C ‘est aussi ce qu’ ils reprochaient aux elites rabbiniques lithunaniennes , de se cacher dans des » kloize » pour etudier , et par la de se detacher du peuple.
Nombreuses sont les histoires hassidiques ou la nekouda qu’ un Rebbe veut apprendre a ses disciples est justement la reaction naturel d’ un am aarets chez qui il les aura envoyer.
Plus profondement encore, certains auteurs vont jusqu’ a expliquer qu’ une des maala des amé aretsims dans leur relation a D… est plus grande que celle des erudis dans un point : n’ ayant pas les
capacités intellectuelles d’ apprecier la lumiere de D… ( ce que nous pouvons percevoir de lui a travers les textes) , ils parlent a D… lui meme ( qu’ on ne peut percevoir) , la ou les erudits
peuvent s’ arreter en chemin.
c’ est que l’ élément que l’ on va admirer chez le am aarets est tivi chez lui , intrinseque, et il n’aura pas forcement conscience de cette qualité ( sinon elle devient intelectuelle ,et de ce
cote des choses un am aarets reste un am aarets et un erudit un erudit)
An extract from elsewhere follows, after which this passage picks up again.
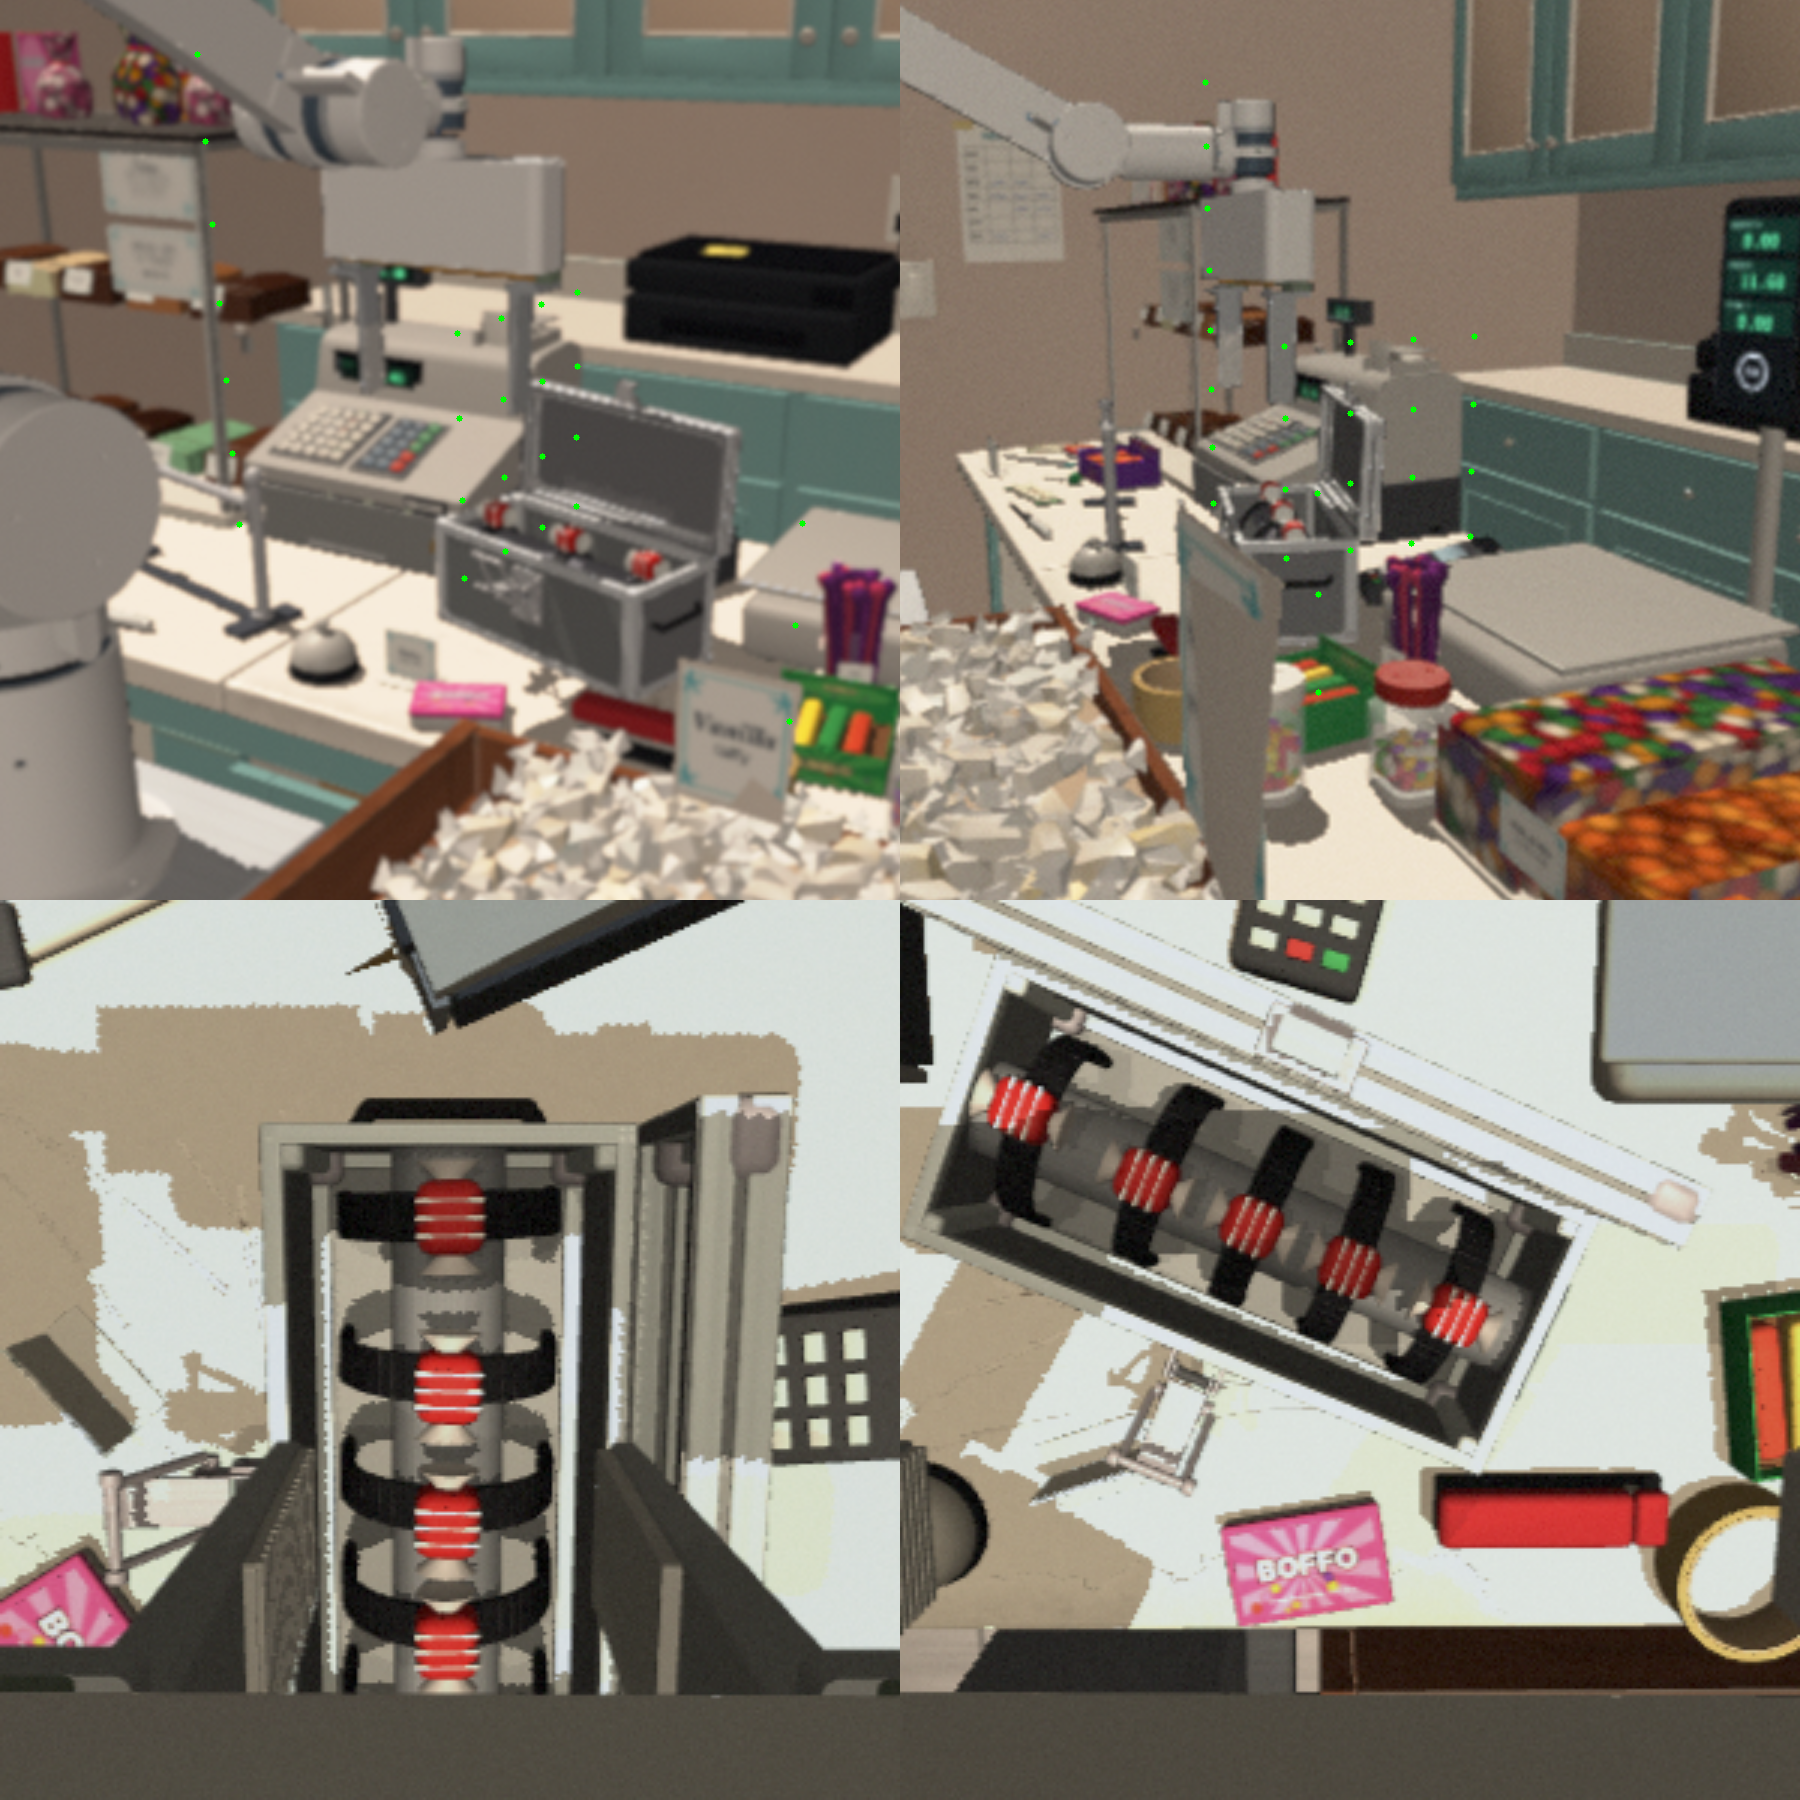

C ‘est au am aarets de s’ elever intelectuellemnt vers le haham et au haham d’ apprendre le » naturel » du am aarets,
surement pas de changer les roles.
kol touv
Yona,
Ta première remarque est juste, je dirais que le Rav Kook supposait peut-être que Hazal rappeleraient eux aussi les avantages du Am-HaArets (« garde-fou » come l’a joliment dit Gabriel) s’ils
s’exprimaient après le « boom » des Lumières et face à la réussite des Juifs dans cette orientation intellectuelle (à l’université comme à la Yeshiva, cf Brisk & cie). Sans en arriver au
romantisme, on peut envisager ces réflexions du Rav Kook sous cet angle. Réflexions que l’on peut aussi repousser…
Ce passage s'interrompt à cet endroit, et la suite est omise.